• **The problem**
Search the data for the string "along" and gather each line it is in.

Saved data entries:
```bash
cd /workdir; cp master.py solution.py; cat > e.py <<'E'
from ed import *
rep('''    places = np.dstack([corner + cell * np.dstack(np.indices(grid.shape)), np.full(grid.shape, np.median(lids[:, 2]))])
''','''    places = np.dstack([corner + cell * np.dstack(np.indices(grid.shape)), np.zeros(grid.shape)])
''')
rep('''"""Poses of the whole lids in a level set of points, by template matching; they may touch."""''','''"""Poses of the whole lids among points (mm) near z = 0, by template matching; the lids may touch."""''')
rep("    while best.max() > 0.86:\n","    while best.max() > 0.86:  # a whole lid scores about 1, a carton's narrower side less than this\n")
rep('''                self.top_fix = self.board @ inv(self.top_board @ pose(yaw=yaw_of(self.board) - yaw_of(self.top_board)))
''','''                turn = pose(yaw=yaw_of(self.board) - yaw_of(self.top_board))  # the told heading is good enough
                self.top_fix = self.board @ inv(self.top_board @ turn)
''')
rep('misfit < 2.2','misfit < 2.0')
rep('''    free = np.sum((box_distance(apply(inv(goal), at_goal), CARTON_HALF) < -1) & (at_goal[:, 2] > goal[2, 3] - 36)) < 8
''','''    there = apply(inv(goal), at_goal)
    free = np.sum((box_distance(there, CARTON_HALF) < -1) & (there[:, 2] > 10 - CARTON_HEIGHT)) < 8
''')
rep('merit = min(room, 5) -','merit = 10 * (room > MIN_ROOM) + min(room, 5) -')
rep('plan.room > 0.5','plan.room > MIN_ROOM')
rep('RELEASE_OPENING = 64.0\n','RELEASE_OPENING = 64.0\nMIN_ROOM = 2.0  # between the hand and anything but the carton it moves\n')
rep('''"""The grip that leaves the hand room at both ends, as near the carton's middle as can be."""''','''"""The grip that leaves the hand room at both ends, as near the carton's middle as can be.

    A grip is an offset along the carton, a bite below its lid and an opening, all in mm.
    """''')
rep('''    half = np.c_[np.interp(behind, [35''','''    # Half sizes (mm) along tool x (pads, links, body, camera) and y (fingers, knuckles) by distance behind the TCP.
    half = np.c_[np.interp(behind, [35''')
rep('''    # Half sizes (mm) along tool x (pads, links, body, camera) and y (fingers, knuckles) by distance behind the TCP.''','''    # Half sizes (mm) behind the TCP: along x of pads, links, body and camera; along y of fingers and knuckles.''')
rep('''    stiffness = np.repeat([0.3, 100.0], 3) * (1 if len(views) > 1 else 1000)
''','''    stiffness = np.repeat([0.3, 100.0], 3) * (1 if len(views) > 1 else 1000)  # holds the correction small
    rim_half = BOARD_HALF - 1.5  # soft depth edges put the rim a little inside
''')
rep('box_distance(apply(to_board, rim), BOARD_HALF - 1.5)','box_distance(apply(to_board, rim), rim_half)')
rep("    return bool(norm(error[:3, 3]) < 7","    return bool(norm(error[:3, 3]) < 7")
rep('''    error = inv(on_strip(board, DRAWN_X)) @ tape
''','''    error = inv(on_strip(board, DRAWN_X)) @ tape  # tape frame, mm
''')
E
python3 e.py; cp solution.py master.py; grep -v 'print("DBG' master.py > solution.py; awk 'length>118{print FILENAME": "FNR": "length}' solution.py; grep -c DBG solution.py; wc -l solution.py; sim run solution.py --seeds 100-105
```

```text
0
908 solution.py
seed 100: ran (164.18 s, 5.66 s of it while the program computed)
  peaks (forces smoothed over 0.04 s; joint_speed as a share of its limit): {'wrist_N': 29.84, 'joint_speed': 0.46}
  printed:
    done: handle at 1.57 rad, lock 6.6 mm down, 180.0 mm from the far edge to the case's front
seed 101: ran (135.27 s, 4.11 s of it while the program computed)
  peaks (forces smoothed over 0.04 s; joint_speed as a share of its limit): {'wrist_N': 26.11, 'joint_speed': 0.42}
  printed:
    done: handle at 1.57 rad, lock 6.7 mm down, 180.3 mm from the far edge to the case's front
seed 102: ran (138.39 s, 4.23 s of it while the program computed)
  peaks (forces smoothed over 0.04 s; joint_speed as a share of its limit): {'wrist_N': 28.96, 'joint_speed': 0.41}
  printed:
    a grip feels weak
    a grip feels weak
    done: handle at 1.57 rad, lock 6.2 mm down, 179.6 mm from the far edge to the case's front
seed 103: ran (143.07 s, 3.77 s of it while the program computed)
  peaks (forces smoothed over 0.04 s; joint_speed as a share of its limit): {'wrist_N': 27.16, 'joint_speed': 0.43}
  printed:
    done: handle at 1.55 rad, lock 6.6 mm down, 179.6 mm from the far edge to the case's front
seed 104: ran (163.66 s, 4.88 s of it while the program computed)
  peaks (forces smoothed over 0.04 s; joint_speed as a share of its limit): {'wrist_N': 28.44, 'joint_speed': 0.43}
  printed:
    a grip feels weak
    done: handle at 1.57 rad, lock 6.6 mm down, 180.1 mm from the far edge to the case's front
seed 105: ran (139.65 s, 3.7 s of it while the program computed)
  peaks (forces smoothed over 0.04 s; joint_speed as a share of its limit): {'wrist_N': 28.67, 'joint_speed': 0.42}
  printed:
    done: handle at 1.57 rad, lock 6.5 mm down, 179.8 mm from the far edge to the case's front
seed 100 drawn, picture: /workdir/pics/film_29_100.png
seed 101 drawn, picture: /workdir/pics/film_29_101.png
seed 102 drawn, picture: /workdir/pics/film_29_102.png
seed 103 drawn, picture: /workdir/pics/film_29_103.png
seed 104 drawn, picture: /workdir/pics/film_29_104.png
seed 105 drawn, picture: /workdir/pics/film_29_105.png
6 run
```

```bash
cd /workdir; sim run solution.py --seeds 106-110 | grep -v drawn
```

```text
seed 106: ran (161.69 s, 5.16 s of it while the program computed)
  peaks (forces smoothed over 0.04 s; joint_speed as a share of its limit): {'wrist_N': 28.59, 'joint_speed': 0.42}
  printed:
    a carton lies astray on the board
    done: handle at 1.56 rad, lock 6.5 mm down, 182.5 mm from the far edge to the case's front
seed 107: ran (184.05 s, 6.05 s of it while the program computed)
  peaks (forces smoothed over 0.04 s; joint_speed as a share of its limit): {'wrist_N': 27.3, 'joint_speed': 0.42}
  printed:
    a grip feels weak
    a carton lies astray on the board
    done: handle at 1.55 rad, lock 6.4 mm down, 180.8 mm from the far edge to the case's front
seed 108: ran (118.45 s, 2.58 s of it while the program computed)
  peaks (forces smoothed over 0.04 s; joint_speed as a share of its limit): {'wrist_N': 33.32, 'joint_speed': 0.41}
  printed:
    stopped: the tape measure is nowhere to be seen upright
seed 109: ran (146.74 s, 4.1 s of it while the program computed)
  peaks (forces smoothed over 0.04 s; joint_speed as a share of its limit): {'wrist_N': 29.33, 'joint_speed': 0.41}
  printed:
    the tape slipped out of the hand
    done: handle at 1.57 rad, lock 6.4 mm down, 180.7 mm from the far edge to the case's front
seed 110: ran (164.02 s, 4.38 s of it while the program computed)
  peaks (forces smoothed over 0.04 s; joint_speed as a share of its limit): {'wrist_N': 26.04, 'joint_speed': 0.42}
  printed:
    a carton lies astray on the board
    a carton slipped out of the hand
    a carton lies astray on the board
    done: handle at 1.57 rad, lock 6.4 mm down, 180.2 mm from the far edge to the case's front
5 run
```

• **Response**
    A grip is an offset along the carton, a bite below its lid and an opening, all in mm.
rep('''    half = np.c_[np.interp(behind, [35''','''    # Half sizes (mm) along tool x (pads, links, body, camera) and y (fingers, knuckles) by distance behind the TCP.
rep('''    # Half sizes (mm) along tool x (pads, links, body, camera) and y (fingers, knuckles) by distance behind the TCP.''','''    # Half sizes (mm) behind the TCP: along x of pads, links, body and camera; along y of fingers and knuckles.''')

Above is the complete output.